Yesterday, Mark Zuckerberg announced that Facebook is expanding into audio, including Clubhouse-style chat rooms, podcasting and more. An interesting wrinkle about the announcement was that it was made in a private Discord chat with Casey Newton, a reporter who writes a Substack subscription newsletter.
Facebook sent a message that the traditional gatekeepers are gone. The private channel chat was just one sign; another was Mr. Zuckerberg saying so explicitly. “If you look at the grand arc here, what’s really happening is individuals are getting more power and more opportunity to create the lives and the jobs that they want,” he said of the new media age.
What about fair disclosure? Mr. Zuckerberg was speaking on social media but using a restricted channel. Companies can’t selectively disclose material information but the S.E.C. has said that “most social media are perfectly suitable methods for communicating with investors.” Still, the rules were designed to ensure that no one can get a jump on other investors, so channels don’t qualify “if the access is restricted or if investors don’t know that’s where they need to turn to get the latest news.”
Dan Primack of Axios asked, “So how does revealing big new product news on a private Discord server fit into that?” Assuming Facebook’s product announcement qualifies as material — which given the company’s size it may not — past rulings can help answer this question, which will arise more often as the media splinters into niche networks.

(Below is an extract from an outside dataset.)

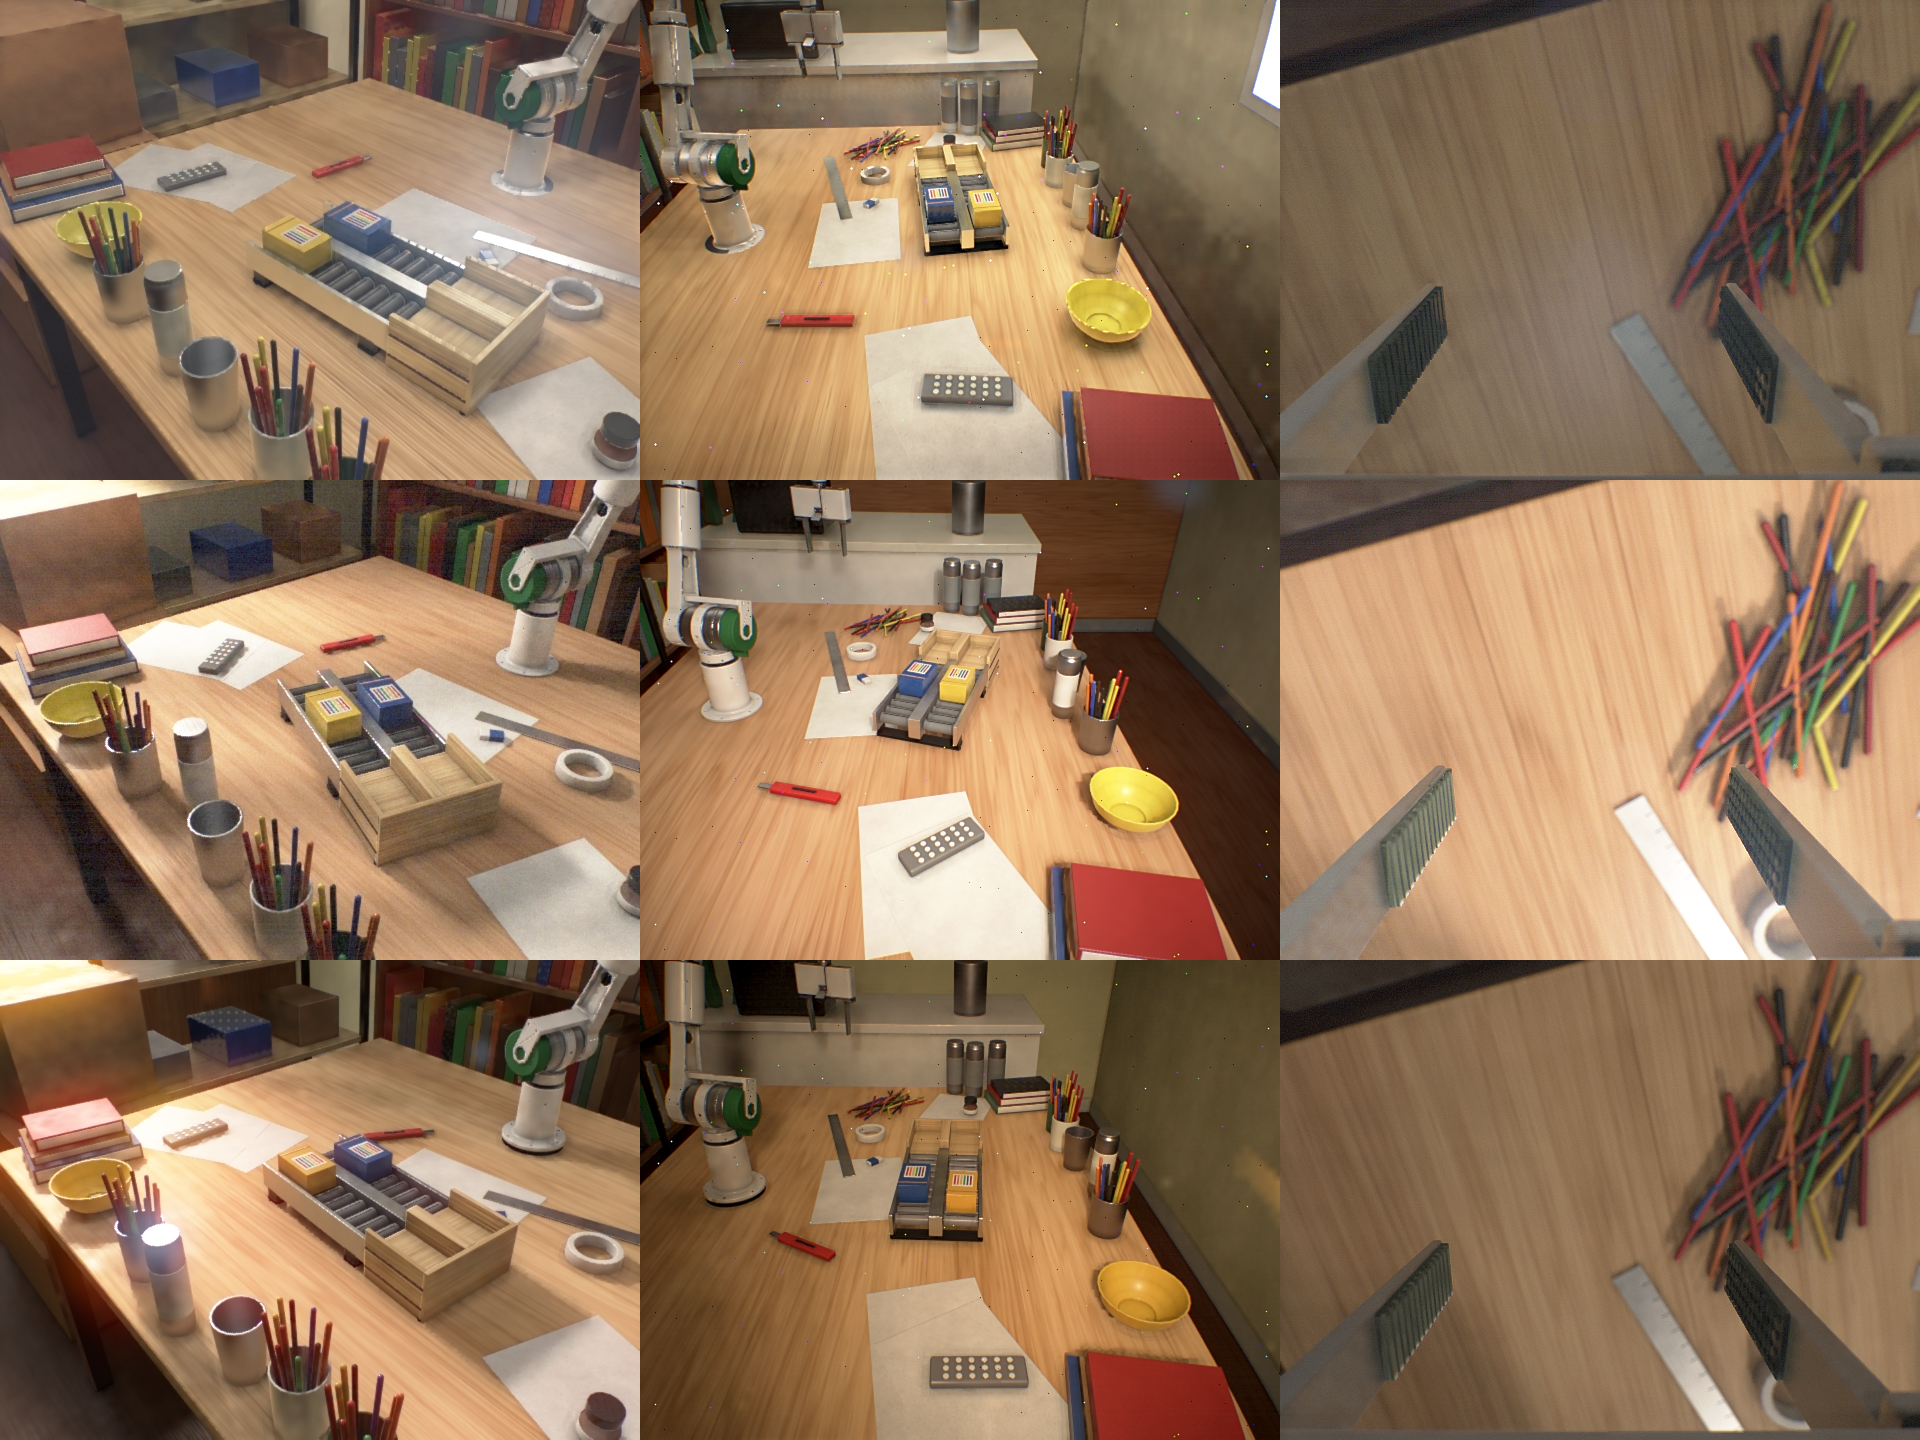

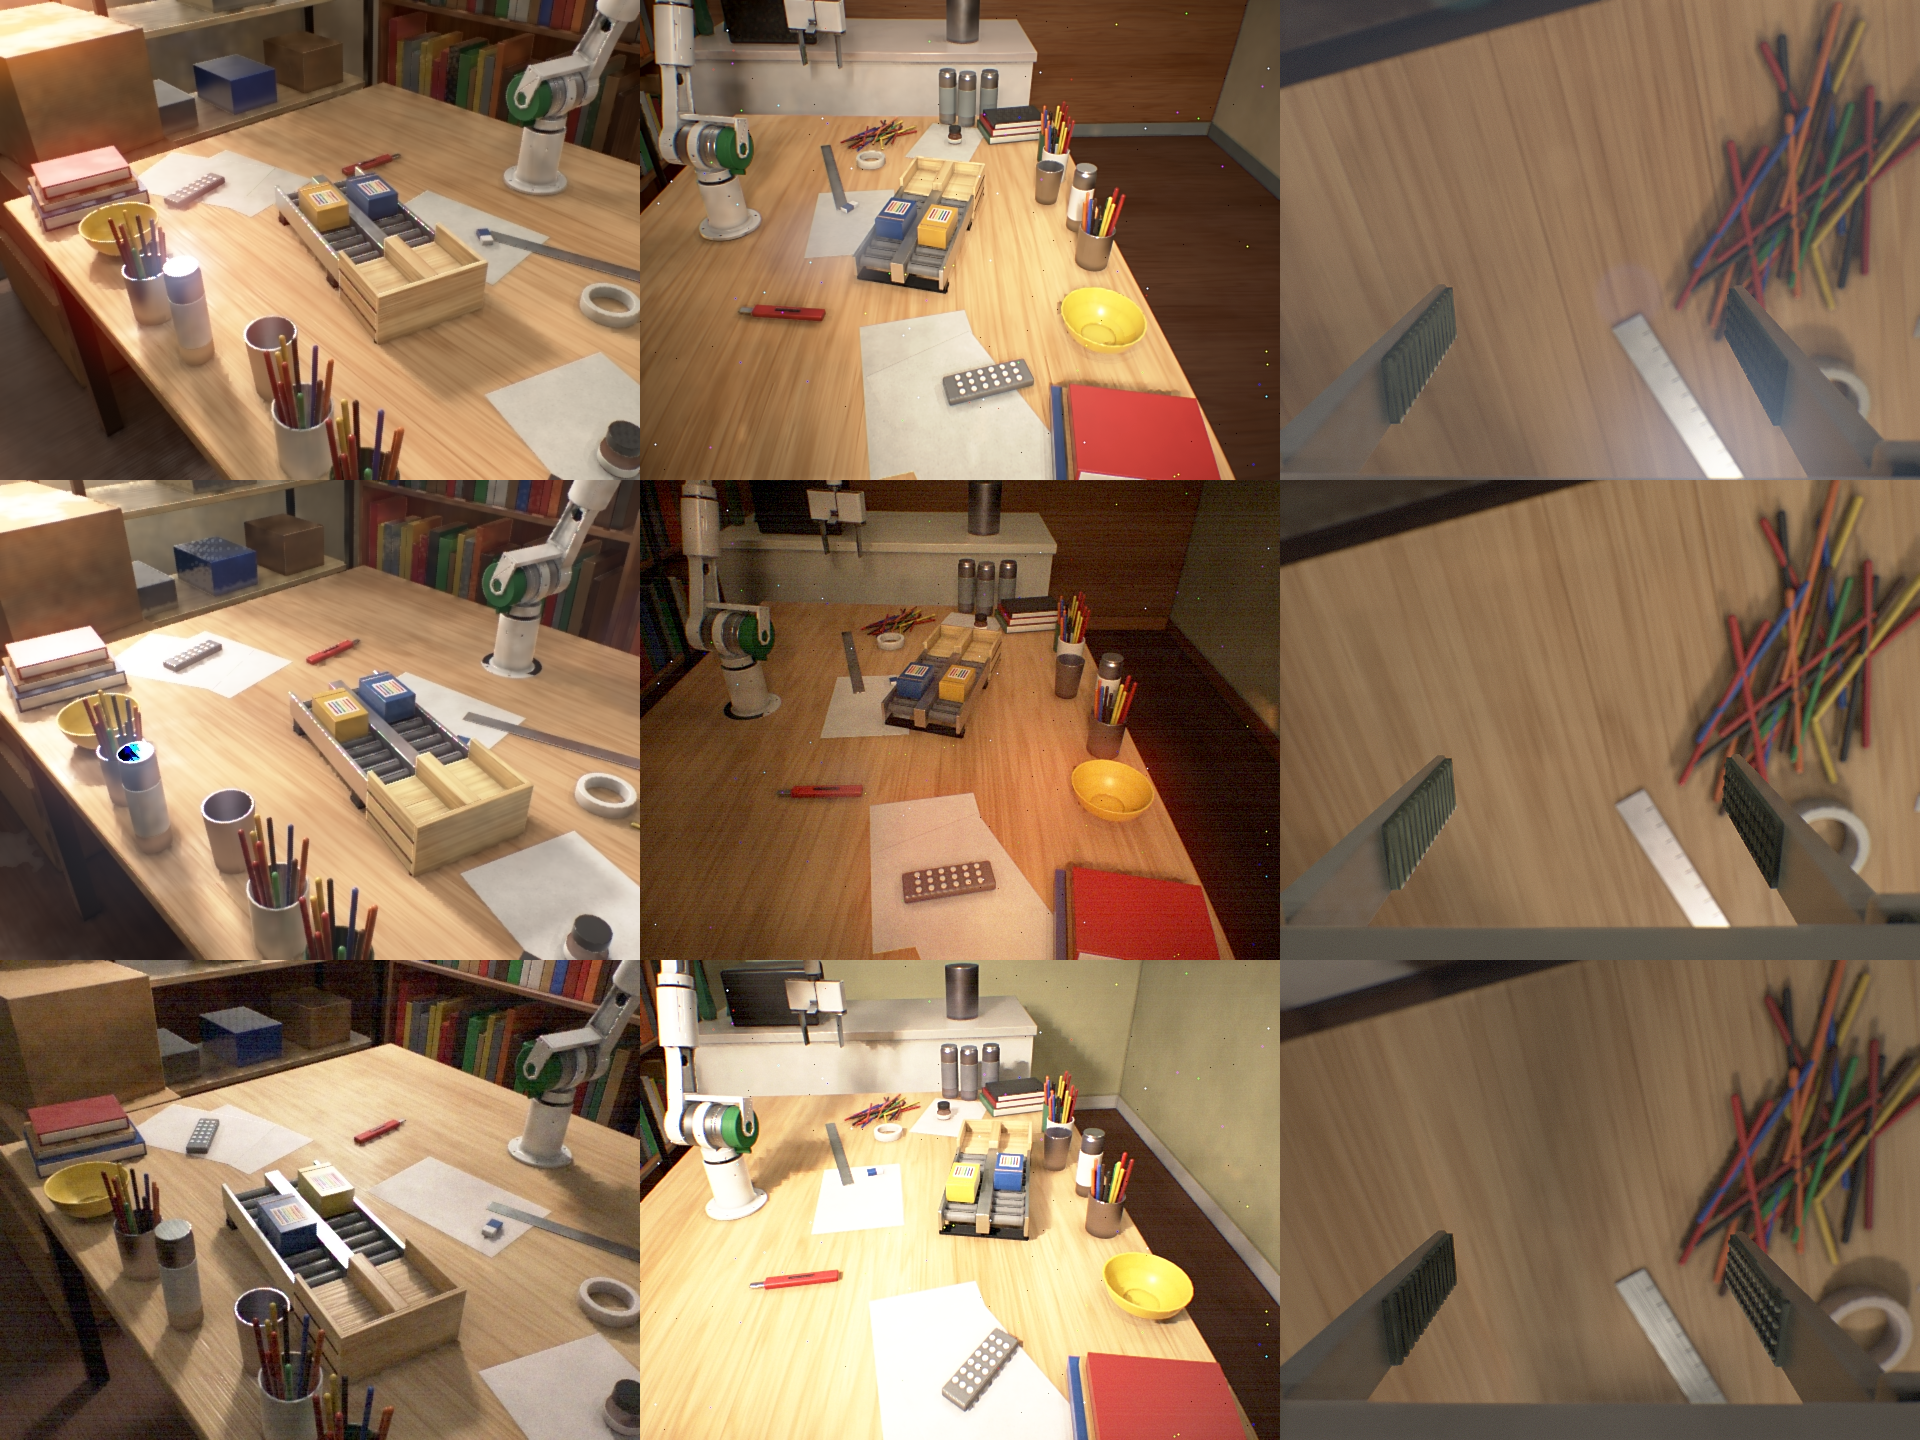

“Issuers must take steps” to let investors know the news channels they’ll use, the S.E.C. wrote in a 2013 investigation of Netflix after its C.E.O., Reed Hastings, posted data about the company on his private Facebook page. The S.E.C. didn’t take action, noting “market uncertainty” about how fair-disclosure rules applied to social media at the time, and said it would consider each case individually.
Facebook also published a blog post yesterday announcing its new audio products, which could help address fair disclosure concerns. A Facebook spokesperson told DealBook the post was intended to complement the Discord discussion.
THE SPEED READ
The British government will examine Nvidia’s $40 billion takeover of the computer chip designer Arm over antitrust concerns. (BBC)
The co-heads of Credit Suisse’s prime brokerage unit are resigning, after the Swiss bank lost nearly $5 billion from the meltdown of Archegos. (WSJ)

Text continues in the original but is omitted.